Dix mains manucurées et
frétillantes se lèvent devant Mr Pitt comme un bouquet de roses mielleuses.
Violette siffle son agacement entre ses dents.
« Hmmmm…
Violette ! dis-nous donc. »
Il la regarde de ses
yeux bleus langoureux, bien trop beaux pour ne pas devoir s’en défendre.
Violette se raidit. Rwa se retourne et l’enjoint de ne pas faire de vagues. Mr
Pitt sourit doucement et fait glisser ses doigts sur le livre posé devant lui.
Elle regarde les doigts onctueux, aimantée.
Elle frissonne.
Il fait descendre ses
doigts le long de son bras. Elle les voit désormais s’avancer jusqu’à ses mains
et prendre possession d’elle. Elle voudrait fermer les yeux mais elle en est
incapable. Une attraction irrépressible la tient. Elle pense que le reptile se
déplace et quittera son dos. Mais non il s’étend et roule ses écailles suaves
sur tout son corps bientôt. Il louvoie sous ses yeux et l’hypnotise.
« Comme tu es belle… Tu es la plus belle. » Elle se met à saliver
comme un gros bon chien. Elle doit se forcer à déglutir pour ne pas déborder.
« Dis-moi quelque chose, je veux entendre ta voix.
- …
- Ta
voix ma belle, ta voix…
- …Voix
- Et
en plus d’être splendide, elle est drôle… Comme je t’aime ma Violette.
Il
enroule maintenant ses pieds nus aux siens. Leurs jambes finissent par se
torsader. Ils sont tressés. Elle ne bouge plus. C’est mieux ainsi. Elle va
pouvoir cesser de penser, libérée.
« Violette !
- Oui
- La
dernière leçon please !
- Je
sais pas Mister.
Il
pouffe et lui fait un clin d’œil.
- Alors
viens au tableau. Ça va te rafraîchir la mémoire.
Son
cœur bondit. L’angoisse lui serre la poitrine. Elle se lève lentement,
désespérée.
- Ce
n’est pas si horrible que ça Violette. N’exagère pas. On va bien s’amuser tous
les deux, tu vas voir.»
Les filles de devant
observent Violette s’avancer vers Mr Pitt avec envie et amertume.

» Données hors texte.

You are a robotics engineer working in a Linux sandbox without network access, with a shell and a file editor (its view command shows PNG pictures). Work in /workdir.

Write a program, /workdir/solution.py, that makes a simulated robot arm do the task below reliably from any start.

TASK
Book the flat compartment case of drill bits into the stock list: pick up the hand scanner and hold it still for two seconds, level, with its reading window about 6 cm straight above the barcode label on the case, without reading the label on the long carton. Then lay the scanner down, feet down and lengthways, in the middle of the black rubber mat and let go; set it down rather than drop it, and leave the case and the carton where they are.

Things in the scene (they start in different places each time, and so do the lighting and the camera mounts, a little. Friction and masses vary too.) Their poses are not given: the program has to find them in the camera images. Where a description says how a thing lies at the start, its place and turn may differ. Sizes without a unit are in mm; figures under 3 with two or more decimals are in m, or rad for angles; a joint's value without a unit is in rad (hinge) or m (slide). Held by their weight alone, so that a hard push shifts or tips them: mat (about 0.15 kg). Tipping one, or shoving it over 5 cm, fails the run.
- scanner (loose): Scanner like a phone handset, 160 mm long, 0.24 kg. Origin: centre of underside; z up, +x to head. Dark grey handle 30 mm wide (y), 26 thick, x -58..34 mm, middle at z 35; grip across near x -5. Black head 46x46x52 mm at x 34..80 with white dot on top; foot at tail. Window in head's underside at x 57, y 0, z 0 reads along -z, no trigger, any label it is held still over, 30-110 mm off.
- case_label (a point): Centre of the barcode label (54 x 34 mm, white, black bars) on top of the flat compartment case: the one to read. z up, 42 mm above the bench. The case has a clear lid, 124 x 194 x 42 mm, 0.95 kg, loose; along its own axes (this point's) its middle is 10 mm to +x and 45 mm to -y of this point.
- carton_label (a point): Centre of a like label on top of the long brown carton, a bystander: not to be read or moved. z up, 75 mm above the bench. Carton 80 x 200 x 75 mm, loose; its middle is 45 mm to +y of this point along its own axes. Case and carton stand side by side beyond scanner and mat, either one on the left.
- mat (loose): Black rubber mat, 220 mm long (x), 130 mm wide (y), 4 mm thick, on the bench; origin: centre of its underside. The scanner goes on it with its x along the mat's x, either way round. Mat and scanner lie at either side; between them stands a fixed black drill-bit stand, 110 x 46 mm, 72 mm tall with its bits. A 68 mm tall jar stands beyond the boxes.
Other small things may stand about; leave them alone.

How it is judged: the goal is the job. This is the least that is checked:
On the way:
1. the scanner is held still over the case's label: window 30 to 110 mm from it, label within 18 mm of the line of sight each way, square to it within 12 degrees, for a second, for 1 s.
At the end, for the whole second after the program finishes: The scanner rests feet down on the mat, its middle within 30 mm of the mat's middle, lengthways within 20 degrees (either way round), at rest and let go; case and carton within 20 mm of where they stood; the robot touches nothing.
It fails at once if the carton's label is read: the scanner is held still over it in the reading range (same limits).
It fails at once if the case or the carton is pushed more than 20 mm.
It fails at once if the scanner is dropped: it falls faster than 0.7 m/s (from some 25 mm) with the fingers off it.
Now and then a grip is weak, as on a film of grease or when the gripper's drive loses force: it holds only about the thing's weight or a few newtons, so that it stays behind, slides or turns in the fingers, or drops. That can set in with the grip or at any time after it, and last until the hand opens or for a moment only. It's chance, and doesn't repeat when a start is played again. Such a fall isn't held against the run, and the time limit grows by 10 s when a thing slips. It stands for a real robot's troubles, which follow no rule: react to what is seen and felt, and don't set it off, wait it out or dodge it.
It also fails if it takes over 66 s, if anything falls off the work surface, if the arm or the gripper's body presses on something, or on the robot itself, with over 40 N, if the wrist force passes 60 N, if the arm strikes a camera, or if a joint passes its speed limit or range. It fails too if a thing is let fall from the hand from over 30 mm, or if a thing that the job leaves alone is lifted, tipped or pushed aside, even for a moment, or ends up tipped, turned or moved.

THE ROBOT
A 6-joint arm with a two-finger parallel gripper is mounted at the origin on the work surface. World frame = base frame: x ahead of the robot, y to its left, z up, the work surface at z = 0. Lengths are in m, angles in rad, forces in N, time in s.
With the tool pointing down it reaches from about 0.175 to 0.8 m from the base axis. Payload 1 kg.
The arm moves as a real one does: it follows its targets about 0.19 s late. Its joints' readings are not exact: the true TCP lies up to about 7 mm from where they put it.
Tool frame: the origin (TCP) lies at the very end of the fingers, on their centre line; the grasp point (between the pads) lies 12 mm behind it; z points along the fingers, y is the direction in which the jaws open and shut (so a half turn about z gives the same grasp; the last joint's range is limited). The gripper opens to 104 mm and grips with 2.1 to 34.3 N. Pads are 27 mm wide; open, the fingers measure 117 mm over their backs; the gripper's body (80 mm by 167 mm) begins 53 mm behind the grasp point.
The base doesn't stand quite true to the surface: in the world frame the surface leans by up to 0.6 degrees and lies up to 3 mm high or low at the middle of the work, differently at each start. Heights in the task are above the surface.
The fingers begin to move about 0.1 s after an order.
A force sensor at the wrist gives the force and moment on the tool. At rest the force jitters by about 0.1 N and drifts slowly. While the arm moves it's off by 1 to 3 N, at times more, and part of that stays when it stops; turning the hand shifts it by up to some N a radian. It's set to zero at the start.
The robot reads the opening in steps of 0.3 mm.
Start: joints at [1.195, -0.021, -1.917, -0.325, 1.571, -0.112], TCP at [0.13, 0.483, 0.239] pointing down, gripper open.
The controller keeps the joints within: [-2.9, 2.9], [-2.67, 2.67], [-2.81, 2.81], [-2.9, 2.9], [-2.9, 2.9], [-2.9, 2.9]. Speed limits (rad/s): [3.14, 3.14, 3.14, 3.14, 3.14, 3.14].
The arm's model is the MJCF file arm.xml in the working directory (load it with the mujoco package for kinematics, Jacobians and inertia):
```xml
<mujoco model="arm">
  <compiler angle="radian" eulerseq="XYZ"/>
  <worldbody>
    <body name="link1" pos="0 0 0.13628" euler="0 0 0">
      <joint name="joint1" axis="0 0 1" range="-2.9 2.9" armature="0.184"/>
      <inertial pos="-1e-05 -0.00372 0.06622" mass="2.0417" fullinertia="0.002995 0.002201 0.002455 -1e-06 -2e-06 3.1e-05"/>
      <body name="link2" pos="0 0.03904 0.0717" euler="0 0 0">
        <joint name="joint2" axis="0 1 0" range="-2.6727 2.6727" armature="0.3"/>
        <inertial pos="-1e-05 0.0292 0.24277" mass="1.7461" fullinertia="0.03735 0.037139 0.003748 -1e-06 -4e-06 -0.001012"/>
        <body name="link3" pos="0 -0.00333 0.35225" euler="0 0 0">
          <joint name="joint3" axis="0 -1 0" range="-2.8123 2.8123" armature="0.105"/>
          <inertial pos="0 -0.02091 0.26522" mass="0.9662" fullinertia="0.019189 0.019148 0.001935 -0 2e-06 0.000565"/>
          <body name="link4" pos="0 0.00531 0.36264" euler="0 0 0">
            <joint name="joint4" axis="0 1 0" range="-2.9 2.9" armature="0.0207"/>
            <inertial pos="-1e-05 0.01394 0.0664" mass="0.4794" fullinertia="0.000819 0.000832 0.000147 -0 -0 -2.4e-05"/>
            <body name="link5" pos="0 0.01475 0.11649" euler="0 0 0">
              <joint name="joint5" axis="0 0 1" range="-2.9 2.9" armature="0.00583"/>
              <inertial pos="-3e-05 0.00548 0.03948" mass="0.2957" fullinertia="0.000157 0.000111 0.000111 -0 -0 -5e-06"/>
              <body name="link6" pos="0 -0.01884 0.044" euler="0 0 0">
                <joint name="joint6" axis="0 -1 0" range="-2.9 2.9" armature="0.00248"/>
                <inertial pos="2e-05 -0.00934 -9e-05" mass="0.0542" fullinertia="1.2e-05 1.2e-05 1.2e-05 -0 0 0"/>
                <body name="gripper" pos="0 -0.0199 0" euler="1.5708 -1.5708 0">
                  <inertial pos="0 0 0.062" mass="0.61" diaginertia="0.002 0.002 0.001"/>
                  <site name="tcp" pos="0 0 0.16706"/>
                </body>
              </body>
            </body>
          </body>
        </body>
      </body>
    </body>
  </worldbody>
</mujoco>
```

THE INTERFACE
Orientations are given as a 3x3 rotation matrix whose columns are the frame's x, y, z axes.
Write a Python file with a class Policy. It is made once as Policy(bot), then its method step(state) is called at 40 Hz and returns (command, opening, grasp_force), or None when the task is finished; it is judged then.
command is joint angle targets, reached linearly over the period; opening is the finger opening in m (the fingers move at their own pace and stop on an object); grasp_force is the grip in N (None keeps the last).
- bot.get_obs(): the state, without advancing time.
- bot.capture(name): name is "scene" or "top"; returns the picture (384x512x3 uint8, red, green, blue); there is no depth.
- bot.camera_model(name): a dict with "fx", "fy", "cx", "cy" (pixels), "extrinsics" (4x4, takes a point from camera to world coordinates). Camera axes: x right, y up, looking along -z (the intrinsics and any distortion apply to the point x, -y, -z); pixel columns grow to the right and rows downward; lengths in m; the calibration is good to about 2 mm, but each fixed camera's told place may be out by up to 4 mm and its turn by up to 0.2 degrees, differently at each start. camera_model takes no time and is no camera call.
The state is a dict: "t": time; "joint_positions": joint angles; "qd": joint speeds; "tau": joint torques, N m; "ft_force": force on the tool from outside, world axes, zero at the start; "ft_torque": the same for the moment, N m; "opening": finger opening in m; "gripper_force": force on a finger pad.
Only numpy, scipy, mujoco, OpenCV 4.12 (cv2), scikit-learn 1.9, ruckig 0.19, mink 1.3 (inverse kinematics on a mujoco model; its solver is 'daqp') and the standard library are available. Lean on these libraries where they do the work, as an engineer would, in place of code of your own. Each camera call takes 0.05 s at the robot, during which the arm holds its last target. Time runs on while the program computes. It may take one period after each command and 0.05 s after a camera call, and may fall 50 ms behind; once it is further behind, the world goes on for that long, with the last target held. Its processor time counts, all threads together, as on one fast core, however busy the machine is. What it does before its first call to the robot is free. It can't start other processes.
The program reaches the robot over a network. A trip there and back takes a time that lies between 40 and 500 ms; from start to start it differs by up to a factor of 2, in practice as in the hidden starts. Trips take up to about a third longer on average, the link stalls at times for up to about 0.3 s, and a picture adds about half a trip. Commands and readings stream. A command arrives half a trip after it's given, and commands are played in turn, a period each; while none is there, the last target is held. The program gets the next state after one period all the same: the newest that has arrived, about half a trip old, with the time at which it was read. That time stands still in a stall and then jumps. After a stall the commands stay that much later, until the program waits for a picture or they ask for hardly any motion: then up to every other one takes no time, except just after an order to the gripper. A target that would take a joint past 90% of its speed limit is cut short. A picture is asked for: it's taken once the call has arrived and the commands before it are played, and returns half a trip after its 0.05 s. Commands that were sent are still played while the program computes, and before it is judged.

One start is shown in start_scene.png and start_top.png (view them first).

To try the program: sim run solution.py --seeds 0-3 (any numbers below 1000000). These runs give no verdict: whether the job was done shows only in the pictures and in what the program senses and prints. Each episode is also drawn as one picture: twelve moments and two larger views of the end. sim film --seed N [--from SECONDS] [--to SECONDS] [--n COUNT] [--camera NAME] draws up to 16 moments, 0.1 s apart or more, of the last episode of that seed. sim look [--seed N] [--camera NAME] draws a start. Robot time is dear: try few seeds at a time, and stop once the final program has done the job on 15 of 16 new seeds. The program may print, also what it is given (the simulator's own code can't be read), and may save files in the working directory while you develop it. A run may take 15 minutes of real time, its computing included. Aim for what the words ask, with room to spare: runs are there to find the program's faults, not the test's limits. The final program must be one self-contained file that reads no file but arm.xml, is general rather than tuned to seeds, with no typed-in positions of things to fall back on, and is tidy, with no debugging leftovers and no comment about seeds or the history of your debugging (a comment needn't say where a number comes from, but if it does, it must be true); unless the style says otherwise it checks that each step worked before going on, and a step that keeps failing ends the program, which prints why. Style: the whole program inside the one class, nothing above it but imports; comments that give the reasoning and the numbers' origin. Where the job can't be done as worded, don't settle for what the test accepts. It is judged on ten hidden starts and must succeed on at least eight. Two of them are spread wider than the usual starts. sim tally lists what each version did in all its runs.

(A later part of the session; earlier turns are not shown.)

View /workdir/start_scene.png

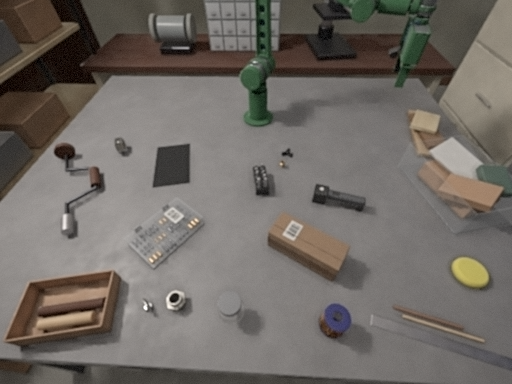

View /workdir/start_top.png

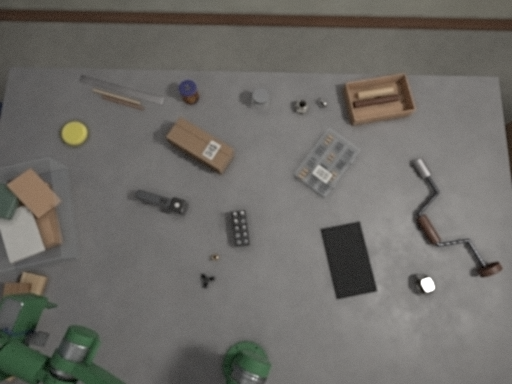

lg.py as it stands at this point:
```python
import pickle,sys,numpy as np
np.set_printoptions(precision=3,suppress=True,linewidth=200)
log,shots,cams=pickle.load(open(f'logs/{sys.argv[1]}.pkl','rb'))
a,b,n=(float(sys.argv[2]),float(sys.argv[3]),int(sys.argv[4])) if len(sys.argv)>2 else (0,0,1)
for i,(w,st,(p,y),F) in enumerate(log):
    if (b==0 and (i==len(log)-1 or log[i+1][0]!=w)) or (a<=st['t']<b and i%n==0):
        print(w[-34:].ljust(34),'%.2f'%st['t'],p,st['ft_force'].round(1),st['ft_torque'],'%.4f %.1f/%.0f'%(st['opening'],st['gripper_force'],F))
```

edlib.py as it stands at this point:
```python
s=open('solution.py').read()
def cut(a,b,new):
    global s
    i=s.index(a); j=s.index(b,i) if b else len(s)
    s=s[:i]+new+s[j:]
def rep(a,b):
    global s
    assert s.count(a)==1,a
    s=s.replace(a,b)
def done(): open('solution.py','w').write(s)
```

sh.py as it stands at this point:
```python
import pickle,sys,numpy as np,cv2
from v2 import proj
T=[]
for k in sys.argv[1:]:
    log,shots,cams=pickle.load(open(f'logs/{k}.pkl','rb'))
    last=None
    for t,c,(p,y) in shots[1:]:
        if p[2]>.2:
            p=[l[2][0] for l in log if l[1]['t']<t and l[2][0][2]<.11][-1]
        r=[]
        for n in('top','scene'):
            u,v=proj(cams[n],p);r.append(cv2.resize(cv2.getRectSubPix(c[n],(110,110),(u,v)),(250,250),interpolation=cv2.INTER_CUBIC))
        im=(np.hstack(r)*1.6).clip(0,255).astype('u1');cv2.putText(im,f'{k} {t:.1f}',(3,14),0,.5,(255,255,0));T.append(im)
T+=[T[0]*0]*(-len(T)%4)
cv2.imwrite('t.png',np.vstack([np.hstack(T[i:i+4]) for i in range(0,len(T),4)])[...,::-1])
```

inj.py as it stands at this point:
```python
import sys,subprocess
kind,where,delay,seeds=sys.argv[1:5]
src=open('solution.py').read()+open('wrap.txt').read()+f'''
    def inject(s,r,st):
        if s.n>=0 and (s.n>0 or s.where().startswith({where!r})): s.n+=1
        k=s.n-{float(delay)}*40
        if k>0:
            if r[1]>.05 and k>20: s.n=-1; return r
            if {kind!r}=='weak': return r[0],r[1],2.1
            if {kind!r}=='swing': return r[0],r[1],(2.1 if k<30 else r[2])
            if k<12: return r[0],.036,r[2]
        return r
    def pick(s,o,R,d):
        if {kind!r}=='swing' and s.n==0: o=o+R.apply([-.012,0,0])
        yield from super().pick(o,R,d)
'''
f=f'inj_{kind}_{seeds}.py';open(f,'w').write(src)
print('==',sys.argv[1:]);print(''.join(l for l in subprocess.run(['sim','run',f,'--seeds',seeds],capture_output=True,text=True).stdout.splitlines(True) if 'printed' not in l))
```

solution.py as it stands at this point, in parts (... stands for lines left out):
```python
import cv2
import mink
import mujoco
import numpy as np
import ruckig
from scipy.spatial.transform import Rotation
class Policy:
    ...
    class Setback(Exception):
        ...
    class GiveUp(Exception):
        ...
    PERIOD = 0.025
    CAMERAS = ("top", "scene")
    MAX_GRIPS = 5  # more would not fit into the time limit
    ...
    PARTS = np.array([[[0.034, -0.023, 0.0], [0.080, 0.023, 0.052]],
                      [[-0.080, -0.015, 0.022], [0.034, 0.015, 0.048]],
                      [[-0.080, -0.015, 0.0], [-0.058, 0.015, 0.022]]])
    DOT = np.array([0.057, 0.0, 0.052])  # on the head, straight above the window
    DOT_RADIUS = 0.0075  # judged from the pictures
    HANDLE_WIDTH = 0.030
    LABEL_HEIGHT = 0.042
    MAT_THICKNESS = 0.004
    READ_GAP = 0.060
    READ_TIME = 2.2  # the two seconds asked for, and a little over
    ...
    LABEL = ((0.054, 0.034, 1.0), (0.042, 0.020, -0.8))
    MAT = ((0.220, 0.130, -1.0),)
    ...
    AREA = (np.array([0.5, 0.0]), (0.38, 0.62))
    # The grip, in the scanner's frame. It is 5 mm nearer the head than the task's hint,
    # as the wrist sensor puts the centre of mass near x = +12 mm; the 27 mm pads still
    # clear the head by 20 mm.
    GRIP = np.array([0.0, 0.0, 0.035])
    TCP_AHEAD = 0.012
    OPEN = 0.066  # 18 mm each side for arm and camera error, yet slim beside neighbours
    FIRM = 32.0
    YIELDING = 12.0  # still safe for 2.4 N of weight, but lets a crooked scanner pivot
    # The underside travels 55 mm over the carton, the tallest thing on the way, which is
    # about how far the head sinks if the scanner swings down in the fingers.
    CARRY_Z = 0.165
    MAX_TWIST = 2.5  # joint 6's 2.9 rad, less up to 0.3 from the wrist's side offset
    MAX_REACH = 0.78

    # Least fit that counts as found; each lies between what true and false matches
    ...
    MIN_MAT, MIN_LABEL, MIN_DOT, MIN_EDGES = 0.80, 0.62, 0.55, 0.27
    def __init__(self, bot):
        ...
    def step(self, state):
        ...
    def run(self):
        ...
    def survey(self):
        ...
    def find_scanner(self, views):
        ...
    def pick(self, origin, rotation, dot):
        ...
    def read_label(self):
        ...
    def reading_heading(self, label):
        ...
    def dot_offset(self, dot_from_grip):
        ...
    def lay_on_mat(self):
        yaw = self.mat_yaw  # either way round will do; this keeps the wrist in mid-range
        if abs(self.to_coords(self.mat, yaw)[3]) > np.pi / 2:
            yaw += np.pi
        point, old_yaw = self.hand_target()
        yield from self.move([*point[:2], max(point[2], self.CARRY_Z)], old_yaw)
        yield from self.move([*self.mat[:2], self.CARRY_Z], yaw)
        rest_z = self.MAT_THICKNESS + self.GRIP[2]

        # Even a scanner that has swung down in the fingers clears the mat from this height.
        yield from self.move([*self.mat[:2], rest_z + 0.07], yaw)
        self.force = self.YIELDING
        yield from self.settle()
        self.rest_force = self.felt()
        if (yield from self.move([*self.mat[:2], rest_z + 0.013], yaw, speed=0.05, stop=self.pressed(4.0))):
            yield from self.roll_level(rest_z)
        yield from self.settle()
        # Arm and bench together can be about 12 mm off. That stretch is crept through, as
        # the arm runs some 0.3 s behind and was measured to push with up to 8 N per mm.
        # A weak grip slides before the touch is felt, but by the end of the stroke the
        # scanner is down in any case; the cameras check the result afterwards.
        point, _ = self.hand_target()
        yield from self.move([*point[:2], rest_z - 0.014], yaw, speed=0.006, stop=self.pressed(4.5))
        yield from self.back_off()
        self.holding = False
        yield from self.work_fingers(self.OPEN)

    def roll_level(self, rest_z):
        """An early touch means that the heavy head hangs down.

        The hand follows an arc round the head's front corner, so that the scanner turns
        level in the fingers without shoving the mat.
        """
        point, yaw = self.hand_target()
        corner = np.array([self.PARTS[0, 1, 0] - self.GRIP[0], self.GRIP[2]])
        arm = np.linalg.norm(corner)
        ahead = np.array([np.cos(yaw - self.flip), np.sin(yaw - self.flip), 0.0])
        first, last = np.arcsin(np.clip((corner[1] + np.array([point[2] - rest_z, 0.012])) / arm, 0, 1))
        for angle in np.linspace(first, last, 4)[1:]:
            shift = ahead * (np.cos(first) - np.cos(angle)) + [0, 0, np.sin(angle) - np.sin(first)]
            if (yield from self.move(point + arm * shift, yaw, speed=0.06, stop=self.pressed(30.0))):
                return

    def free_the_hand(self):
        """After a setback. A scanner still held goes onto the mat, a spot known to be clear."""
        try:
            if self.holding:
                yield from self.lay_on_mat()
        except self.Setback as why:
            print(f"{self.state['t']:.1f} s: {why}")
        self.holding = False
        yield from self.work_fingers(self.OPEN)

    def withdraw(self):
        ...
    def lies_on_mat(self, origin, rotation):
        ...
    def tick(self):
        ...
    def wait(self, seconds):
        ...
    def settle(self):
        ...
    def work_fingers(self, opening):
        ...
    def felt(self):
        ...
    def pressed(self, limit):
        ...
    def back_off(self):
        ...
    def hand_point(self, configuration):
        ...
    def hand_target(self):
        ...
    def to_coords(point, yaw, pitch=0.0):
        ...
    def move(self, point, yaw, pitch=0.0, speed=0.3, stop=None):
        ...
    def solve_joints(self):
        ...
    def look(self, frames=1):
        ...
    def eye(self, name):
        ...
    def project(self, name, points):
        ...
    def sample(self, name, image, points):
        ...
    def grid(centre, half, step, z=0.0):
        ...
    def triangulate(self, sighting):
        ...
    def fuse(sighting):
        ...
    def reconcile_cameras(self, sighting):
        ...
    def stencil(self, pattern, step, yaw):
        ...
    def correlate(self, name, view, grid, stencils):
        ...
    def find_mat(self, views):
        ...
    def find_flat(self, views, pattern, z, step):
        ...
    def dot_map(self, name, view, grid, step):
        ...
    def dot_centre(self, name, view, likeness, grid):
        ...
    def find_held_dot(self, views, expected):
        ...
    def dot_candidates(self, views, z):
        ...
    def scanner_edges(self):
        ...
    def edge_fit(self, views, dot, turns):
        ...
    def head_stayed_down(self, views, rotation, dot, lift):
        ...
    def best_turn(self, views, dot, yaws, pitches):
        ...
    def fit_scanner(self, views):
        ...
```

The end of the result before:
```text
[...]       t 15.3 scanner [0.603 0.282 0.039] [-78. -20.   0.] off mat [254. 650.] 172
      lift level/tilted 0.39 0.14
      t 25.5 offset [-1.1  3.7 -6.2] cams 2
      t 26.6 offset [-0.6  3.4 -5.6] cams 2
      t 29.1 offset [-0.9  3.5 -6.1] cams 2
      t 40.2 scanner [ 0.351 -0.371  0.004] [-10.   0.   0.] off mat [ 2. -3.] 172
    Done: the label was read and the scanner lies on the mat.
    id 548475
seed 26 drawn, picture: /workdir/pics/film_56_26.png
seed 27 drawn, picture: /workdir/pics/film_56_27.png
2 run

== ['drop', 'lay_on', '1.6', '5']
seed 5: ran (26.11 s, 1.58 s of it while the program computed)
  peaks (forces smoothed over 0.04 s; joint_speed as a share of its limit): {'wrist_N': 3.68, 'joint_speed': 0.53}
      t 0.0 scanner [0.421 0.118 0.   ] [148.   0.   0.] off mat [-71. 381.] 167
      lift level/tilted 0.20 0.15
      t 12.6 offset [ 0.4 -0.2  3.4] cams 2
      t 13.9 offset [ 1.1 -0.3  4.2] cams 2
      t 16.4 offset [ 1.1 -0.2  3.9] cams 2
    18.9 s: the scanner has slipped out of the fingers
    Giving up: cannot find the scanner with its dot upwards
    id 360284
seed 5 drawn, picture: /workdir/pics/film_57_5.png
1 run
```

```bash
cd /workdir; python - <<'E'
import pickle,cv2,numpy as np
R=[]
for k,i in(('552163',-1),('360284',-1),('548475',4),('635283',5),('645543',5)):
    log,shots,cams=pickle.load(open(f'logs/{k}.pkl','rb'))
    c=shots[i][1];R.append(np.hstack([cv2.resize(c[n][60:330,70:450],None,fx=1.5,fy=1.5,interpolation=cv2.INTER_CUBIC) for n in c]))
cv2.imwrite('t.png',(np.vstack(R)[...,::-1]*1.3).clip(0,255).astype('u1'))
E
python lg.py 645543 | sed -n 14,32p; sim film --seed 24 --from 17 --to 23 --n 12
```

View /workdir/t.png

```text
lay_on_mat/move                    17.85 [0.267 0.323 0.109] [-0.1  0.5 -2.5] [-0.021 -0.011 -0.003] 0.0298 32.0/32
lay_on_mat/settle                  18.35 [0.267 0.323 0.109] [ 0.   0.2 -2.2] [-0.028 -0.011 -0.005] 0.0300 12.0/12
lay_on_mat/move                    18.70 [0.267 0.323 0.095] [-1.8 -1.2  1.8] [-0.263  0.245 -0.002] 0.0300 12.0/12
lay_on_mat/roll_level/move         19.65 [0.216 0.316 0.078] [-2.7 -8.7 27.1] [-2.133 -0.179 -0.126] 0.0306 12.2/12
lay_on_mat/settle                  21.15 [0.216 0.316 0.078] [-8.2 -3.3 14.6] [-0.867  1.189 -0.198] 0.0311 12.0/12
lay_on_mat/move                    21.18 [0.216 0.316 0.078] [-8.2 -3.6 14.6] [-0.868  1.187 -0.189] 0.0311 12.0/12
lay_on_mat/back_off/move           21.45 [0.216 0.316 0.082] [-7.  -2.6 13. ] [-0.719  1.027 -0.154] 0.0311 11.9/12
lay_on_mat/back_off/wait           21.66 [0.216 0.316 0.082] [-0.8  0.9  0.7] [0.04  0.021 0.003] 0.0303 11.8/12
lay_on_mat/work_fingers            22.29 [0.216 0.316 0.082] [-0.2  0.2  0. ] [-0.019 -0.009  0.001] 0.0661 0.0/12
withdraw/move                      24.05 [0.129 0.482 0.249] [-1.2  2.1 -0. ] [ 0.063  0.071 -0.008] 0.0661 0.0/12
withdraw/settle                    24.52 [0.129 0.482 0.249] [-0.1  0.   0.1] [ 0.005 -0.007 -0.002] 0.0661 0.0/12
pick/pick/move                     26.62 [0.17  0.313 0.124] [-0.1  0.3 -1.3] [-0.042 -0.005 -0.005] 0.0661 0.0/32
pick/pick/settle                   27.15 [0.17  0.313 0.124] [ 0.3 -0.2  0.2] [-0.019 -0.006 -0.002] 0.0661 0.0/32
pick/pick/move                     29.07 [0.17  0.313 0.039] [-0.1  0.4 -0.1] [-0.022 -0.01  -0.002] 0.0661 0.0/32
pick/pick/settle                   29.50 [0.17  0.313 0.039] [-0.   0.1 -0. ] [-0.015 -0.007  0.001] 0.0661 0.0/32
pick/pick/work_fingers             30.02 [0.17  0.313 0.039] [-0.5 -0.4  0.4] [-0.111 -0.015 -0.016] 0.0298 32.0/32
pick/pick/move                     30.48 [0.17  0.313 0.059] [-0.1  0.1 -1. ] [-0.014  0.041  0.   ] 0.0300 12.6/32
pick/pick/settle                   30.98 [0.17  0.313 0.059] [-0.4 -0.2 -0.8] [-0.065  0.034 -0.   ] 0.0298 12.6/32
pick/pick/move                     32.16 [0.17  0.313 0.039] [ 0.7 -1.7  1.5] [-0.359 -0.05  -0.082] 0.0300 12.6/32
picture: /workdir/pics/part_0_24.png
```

Violette
monte la petite marche de l’estrade comme si elle était promise à l’échafaud.
Mr Pitt l’accueille chaleureusement et se place juste contre elle, proprement
côte à côte :
« Regarde comme on
a une belle vue d’ici ! »
Il rit et son public
avec lui. Ne manquent que les hourras. Elle sent la chaleur de son corps la gagner.
Elle rougit. Elle se sent gonfler. L’angoisse s’envole ; elle n’existe
plus.
« Alors Violette,
cette fameuse leçon ? »
Violette alors recouvre
tout son esprit et vomit la leçon d’un trait. Sans même s’entendre dire. Juste
le son de sa voix qui résonne et tremble sa gorge de mots étrangers.
« Eh ben
voilà ! Il fallait que tu viennes là devant tes camarades. C’est motivant
n’est-ce pas ? Et puis tu avais besoin de mes bonnes ondes. »
Encore ce rire d’acteur
imbus et le clin d’œil final. Elle croit voir sa bouche lui envoyer un baiser.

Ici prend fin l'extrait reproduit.